Bu iki kişilik evren, yalnızca estetik bir öneri değildir. Aynı zamanda derin bir mitolojik ve felsefi çağrışım taşır. İkilik, insanlık tarihinin en eski anlatı biçimlerinden biridir. Kastor ve Polluks’un gökyüzünde birleşen kardeşliği, Eros ve Psykhe’nin görünmeden duyduğu aşkı, Orpheus’un Eurydice’ye son bakışı… Tüm bu anlatılar, iki varlık arasındaki görünmez bağın, görünür olandan daha derin olabileceğini söyler.

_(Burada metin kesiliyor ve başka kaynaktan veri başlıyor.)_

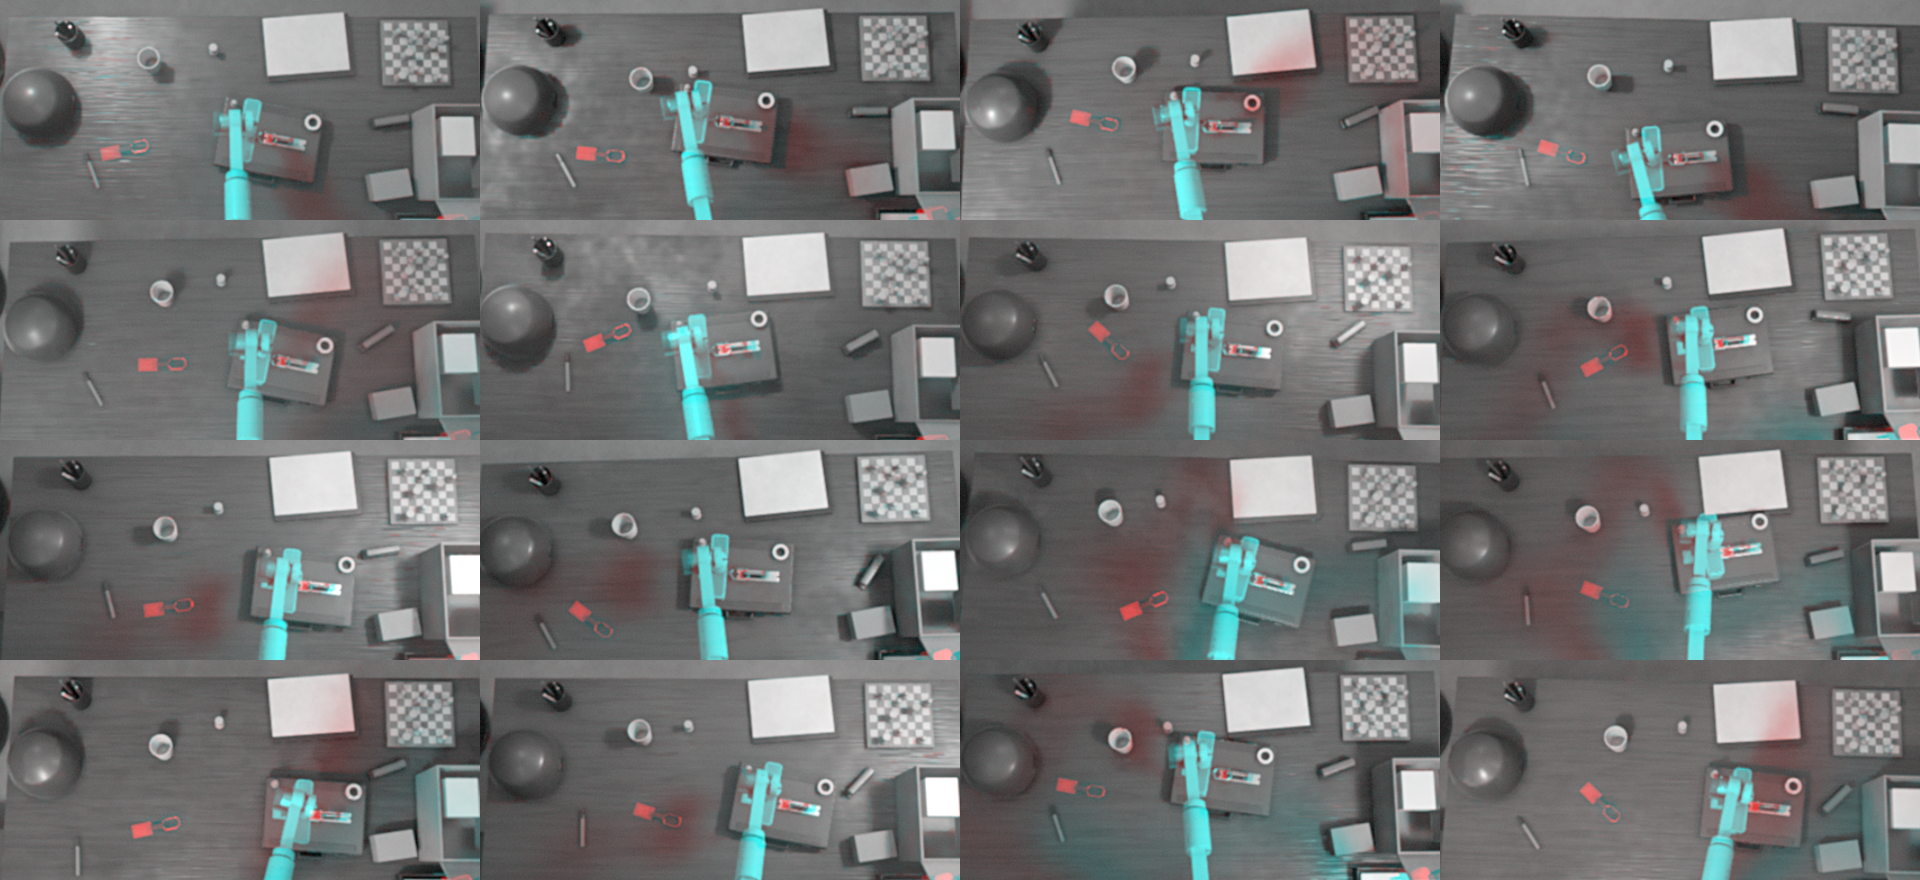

Ünal’ın figürleri de bu mitolojik belleği çağırır; yalnızca bedensel bir birliktelik değil, ruhsal bir dayanışma inşa eder.

Serginin sunduğu bu ilişkisel yapı, çağdaş sanatın kuramsal alanında da yankı bulur. Burada Jean-Luc Nancy’nin “singular plural being” kavramından da söz edilebilir. Yani özne, kendi başına değil; başkasıyla birlikte düşünülmelidir. Bu heykeller, iki figürün birbirini tamamlamasından değil, birbirine boşlukları içinde yer açmasından doğan bir varoluşu önerir.

Bu sergi, aynı zamanda bir karşı duruş: hız çağında yavaşlamaya, gürültü çağında susmaya, tahakküm çağında birlikte var olmaya yönelik bir estetik önerme gibi karşımıza çıkar. Figürlerin aralarındaki boşluk, belki de en dolu yerdir. Çünkü orada karşılıklı bir kabul, bir tanıma ve bir eşlik etme hali vardır. Bu iki kişilik dünya, bireyin ötekine açılabileceği en sade, en direngen, en kırılgan ama en kalıcı formu taşır.

Ve belki yalnızca bir anlıktır bu dünya—bir rüya, bir bakış, bir nefes kadar kısa süren bir zaman parçası. Ama o an, insanın insana kurabileceği en incelikli evi, en dirençli bağı ve en sahici zamanı barındırır.

Bu heykeller, bir anlatıdan çok bir hatırlatma gibidir. İnsan, bir diğer insanla birlikte olduğunda eksilmez. Aksine, kendi yerini bulur. Çünkü bazen en büyük dünyalar, yalnızca iki kişiyle kurulur.